La Maison Blanche a réagi en affirmant qu'en publiant les fichiers, ils avaient fait « plus pour les victimes que les démocrates ne l'ont jamais fait ». Cette situation soulève des questions sur la transparence des actions gouvernementales concernant Epstein et ses associés.
Des millions de nouveaux fichiers concernant Epstein ont été rendus publics par le département de la Justice des États-Unis. Cette publication a eu lieu après que le Congrès a adopté une loi exigeant la libération de documents liés aux enquêtes sur Epstein. Cependant, des législateurs, comme le représentant républicain Thomas Massie, estiment que la libération est insuffisante.

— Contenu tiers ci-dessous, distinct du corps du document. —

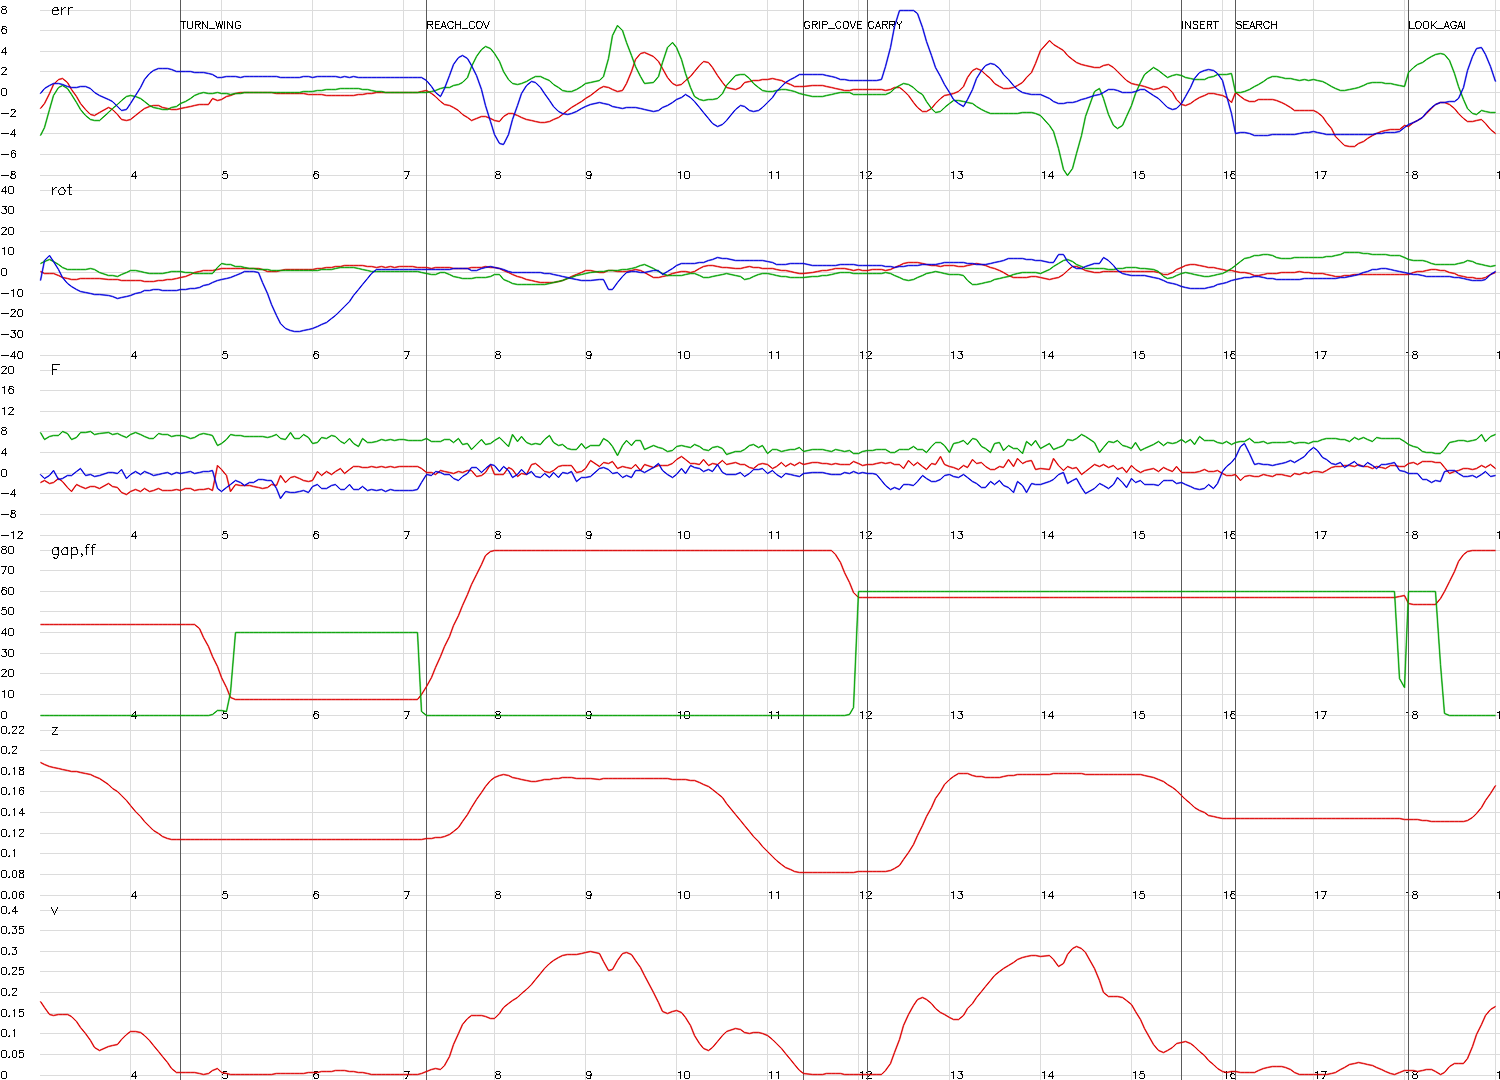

Massie a appelé le département de la Justice à publier également des mémos internes concernant les décisions passées sur d'éventuelles poursuites contre Epstein et ses associés. Cette demande souligne l'importance de la transparence dans cette affaire complexe.
Andrew Mountbatten-Windsor, ancien prince, fait face à une pression croissante pour témoigner devant le comité de surveillance du Congrès. Les responsables américains et la famille de son accusatrice Virginia Giuffre l'ont poussé à s'exprimer sur ses liens avec Epstein. Andrew a toujours nié toute faute et a conclu un accord à l'amiable avec Giuffre en 2022, sans admission de culpabilité.
Giuffre, qui a accusé Andrew, est décédée par suicide en 2025. La situation met en lumière les défis juridiques et éthiques auxquels font face les personnalités publiques dans des affaires aussi sensibles.
Hillary et Bill Clinton doivent témoigner devant le comité. Bill Clinton comparaîtra le 27 février, tandis qu'Hillary se présentera la veille. Un vote prévu pour tenir les Clintons en mépris du Congrès a été suspendu après qu'ils ont accepté de témoigner. Ce sera la première fois qu'un ancien président américain témoigne devant un panel du Congrès depuis 1983.
Les Clintons ont demandé que l'audience soit publique, affirmant que « la transparence est essentielle ». Hillary Clinton a insisté sur le fait qu'ils n'ont rien à cacher et qu'ils ont toujours appelé à la publication intégrale des fichiers.
Donald Trump, mentionné à de nombreuses reprises dans les fichiers Epstein, a nié toute faute en lien avec Epstein. Il a déclaré à la BBC qu'il n'avait rien à cacher et qu'il avait été exonéré. Trump a également critiqué les démocrates, affirmant qu'ils essayaient de détourner l'attention de leurs propres problèmes.
Le département de la Justice a précédemment déclaré que certains documents contenaient des allégations infondées contre Trump. La Maison Blanche a soutenu que l'administration Trump avait fait plus pour les victimes qu'aucun démocrate.
Les accusations de Hillary Clinton et les développements concernant les fichiers Epstein soulèvent des questions importantes sur la transparence gouvernementale et la responsabilité des personnalités publiques. Alors que les Clintons et d'autres continuent de faire face à des enquêtes, la recherche de la vérité dans cette affaire complexe reste cruciale.